Updated

A federal appeals court ruled Wednesday that Maryland Gov. Robert Ehrlich acted within the law when he barred state employees from speaking to two writers from the state's biggest newspaper.

The Baltimore Sun had argued that the governor violated the writers' First Amendment rights by denying them information available to others and retaliated against them for reporting that was unfavorable to Ehrlich's administration.

But a three-judge panel of the U.S. Court of Appeals, based in Richmond, Va., ruled that the governor's order had a minimal effect on the reporters' abilities to do their jobs, and that it did not have a chilling effect on the Sun's exercise of its First Amendment rights.

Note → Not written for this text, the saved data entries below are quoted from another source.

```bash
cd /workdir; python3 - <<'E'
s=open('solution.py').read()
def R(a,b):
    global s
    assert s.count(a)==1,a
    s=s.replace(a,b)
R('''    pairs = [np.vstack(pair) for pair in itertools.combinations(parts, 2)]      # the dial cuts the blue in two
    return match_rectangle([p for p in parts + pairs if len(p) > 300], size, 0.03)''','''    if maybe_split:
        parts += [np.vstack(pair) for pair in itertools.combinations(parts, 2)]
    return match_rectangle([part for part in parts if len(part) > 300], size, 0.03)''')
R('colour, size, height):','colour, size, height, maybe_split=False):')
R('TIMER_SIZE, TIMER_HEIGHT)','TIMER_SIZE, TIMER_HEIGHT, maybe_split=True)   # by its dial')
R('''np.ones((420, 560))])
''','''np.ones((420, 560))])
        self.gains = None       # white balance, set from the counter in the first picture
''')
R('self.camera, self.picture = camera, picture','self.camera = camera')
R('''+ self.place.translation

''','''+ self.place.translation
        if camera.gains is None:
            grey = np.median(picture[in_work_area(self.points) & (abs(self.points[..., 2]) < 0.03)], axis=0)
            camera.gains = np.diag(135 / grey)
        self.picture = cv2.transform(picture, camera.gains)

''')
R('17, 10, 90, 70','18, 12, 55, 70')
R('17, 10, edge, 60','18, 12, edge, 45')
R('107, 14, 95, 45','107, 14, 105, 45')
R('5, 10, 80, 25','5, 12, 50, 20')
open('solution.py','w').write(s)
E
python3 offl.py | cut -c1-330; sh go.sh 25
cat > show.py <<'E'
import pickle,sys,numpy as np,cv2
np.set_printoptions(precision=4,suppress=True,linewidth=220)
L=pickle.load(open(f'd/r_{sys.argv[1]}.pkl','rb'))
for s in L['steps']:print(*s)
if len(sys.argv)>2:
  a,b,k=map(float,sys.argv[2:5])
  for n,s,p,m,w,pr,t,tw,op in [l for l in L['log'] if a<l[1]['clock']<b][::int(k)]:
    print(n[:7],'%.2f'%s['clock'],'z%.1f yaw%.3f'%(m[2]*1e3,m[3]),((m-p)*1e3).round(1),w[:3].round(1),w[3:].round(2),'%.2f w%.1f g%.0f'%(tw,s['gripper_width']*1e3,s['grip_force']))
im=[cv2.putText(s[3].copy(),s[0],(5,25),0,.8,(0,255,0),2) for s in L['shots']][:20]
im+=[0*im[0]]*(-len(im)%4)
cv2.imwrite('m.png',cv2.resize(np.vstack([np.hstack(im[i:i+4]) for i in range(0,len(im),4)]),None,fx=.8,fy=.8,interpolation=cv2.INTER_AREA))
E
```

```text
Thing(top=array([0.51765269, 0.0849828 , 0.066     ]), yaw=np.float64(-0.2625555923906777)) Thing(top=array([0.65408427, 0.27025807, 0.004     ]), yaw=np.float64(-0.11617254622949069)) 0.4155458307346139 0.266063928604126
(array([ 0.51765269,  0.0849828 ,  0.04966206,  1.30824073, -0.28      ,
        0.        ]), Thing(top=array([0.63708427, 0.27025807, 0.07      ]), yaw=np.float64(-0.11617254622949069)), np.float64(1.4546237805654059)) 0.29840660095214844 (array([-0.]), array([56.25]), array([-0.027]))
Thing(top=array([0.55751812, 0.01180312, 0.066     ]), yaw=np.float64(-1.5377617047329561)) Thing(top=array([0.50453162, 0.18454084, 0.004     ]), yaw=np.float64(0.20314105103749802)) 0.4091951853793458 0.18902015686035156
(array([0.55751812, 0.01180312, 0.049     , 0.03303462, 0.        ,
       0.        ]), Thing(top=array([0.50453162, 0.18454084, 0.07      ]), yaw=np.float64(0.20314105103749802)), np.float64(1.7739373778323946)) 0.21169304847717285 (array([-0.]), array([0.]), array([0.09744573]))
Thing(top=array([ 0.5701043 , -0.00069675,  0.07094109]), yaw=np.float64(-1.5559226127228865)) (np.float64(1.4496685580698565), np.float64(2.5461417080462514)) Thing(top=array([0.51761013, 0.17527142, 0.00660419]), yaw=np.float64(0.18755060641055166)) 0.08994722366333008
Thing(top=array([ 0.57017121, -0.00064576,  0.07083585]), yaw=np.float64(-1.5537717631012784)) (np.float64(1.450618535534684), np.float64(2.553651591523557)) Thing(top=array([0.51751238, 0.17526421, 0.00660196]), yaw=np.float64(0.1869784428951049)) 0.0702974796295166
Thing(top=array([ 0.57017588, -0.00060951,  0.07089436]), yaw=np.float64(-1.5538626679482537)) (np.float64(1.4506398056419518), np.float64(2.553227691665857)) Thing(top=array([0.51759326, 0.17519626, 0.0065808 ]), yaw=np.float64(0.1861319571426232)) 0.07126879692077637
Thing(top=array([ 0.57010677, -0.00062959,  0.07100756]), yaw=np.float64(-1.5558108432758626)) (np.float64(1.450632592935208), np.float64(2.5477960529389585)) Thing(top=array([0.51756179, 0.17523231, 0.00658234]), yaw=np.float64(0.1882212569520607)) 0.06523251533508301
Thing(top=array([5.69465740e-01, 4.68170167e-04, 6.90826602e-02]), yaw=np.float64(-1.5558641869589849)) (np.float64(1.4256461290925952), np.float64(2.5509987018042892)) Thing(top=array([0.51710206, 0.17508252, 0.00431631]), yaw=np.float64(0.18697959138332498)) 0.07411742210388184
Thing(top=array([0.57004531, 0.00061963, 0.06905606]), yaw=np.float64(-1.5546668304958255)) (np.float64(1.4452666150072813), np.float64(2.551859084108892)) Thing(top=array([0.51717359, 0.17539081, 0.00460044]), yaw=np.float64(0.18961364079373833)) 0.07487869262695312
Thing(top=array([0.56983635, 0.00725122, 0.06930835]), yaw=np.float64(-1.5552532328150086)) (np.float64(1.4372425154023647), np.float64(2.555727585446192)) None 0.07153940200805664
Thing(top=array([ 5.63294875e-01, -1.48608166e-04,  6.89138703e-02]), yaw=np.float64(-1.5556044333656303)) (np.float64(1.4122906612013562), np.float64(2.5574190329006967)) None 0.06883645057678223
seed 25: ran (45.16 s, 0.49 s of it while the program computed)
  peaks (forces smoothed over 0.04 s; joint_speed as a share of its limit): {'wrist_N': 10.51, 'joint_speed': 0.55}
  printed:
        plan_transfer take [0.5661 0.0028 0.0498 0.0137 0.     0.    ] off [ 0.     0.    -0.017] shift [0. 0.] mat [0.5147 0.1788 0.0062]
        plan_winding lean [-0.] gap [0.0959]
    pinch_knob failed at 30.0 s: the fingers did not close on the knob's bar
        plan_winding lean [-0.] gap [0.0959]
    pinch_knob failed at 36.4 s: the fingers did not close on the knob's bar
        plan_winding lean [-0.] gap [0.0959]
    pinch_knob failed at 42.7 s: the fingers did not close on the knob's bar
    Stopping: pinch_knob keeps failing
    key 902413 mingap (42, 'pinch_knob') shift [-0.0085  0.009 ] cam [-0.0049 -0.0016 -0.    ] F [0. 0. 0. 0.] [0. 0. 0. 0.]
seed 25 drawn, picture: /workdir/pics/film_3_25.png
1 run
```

The court said that the governor and other state officials are free to choose the reporters to whom they disclose information, and that political reporter David Nitkin and former columnist Michael Olesker were able to continue reporting on state government despite the governor's ban.

"While Nitkin and Olesker might now be disfavored, they are no more disfavored than the many reporters without access to the governor," the judges wrote.

The Sun will not appeal the decision, editor Tim Franklin said in a statement.

"We do not want this case to be an ongoing issue during an election year," Franklin said.

Ehrlich said in a statement that he respected the ruling. "These decisions confirm important Constitutional principles that are recognized and respected by this Administration," he said.